- Born: circa 1799 Northern California
- Died: 6 February 1824 Presidio of Monterey
- Occupations: (tentative) Alcade, Mission San Rafael Arcángel
- Parent(s): Francisco (Tabal[j]eiu) and Antonina (Juniela)

= Ponponio Lupugeyun =

Ponponio Lupegeyun (also spelt Pomponio; c. 1799 – 1824) was a Miwok insurgent, who served as the leader of a band of Indigenous Californians who called themselves Los Insurgentes and rebelled against Spanish and then Mexican rule in Alta California. Under his leadership, they raided settlements and ranchos between the areas of Sonoma and Soledad in the early 19th century.

Pomponio State Beach, Pomponio Creek, south of San Gregorio, and the Pomponio Trail in Pescadero Creek Park, San Mateo County, were named for him.

==Early years==
Ponponio was a Coast Miwok from the Guaulen local tribe area of present-day Bolinas according to sources that reference the early Franciscan mission records. He was born to Francisco (Tabal[j]eiu) and Antonia (Juniela) about 1799 with the native name Lupegeyun (or [S]upugeyun). He was baptized at the Mission Dolores in San Francisco in 1803, and given the Spanish name "Ponponio". The mission recorder noted he was about four years old ("como 4"), when he was baptized. The mission records spell his name Ponponio. Later historians such as Hurt spell it Pomponio.

By legend Ponponio was also rumored to be "the bravest and most fearsome of the Cainameros tribe" which was a reference to the Southern Pomo of present-day Sonoma County, California.

Another non-mission source identifies him as an Ohlone from south of the Golden Gate, although this seems a legend without supporting documentation.

He may have at some time served the Mission San Rafael Arcángel as an alcade.

==Rebel years==
Ponponio fled the mission and began raids against scattered ranches and missions about 1818. In the summer of 1823, his main camp was somewhere in the area of present-day Upper Alpine Road, San Mateo County. A cave "once called Ponponio's Cave" at the headwaters of Pomponio Creek, near Devils Canyon Falls, was said to have been his headquarters.

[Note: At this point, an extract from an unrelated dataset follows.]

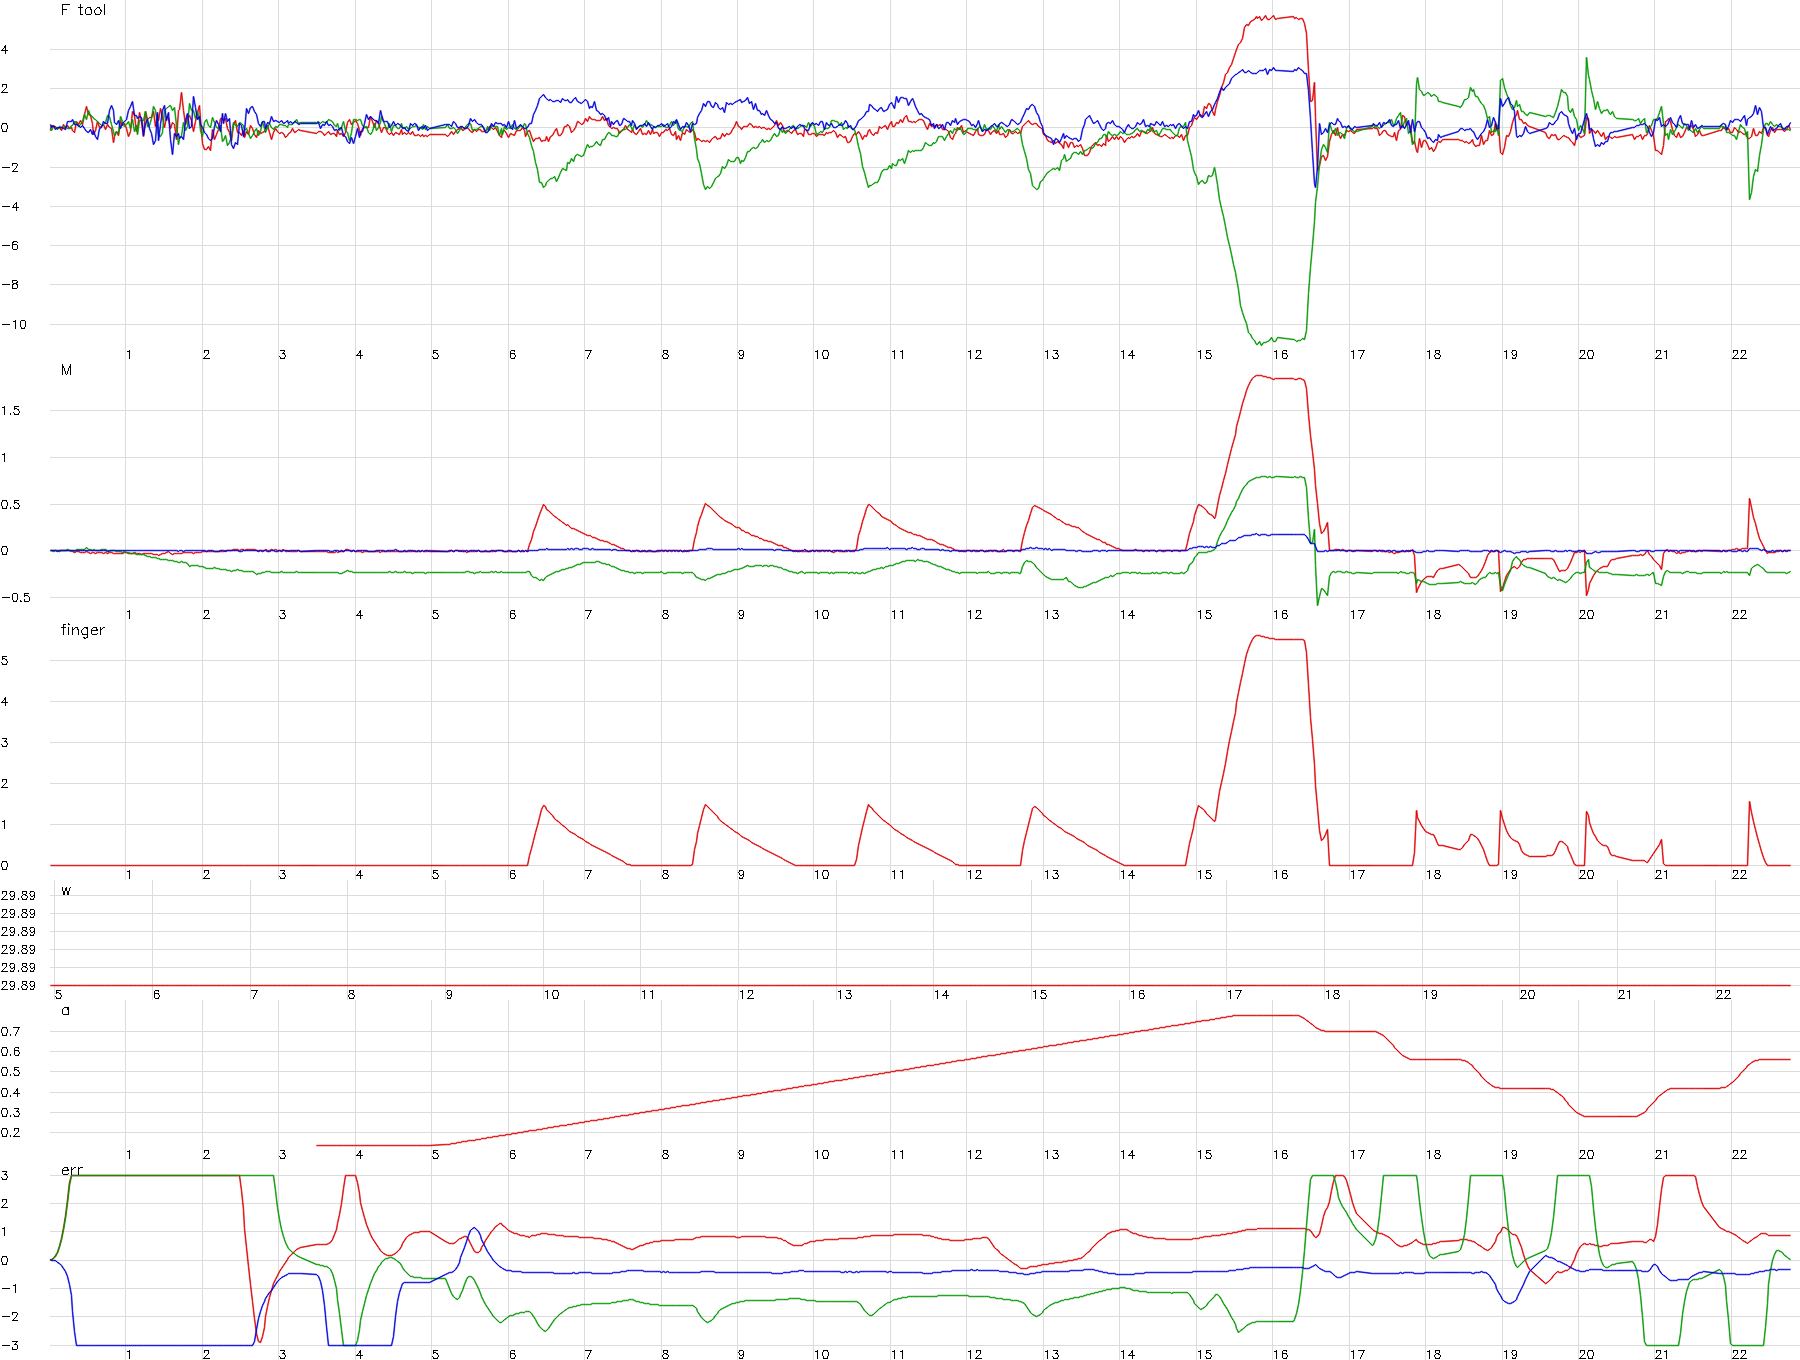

Originally, much of Ponponio's legend was assembled from unreliable, anecdotal sources. One romantic, fictionalized account of his life has Ponponio cutting off his own heels to escape from captivity. The origin of this story may be that a lieutenant of Ponponio's band, one Gonzalo from Carmel, was captured and put in irons, and was reported to have cut off both heels to escape. The historical account continues saying that after a career as a robber, Gonzalo asked Ponponio to bring a priest to make his dying confession. Rather than have a priest hear anything not to his (Ponponio's) benefit, Ponponio ran him through with a lance. Ponponio gave similar treatment to another of his lieutenants named Baltasar.

Ponponio raided far from his home vicinity of the Pescadero and San Gregorio Creeks.

He was captured by a party of four soldiers near San Rafael and tried by court martial in Monterey, and shot on February 6, 1824. The mission records also note this "Alcabuc[e]aron...por sentencia de un consejo de Guerra formado en el mismo Presidio." [They shot him by sentence of a war council formed in the same Presidio.]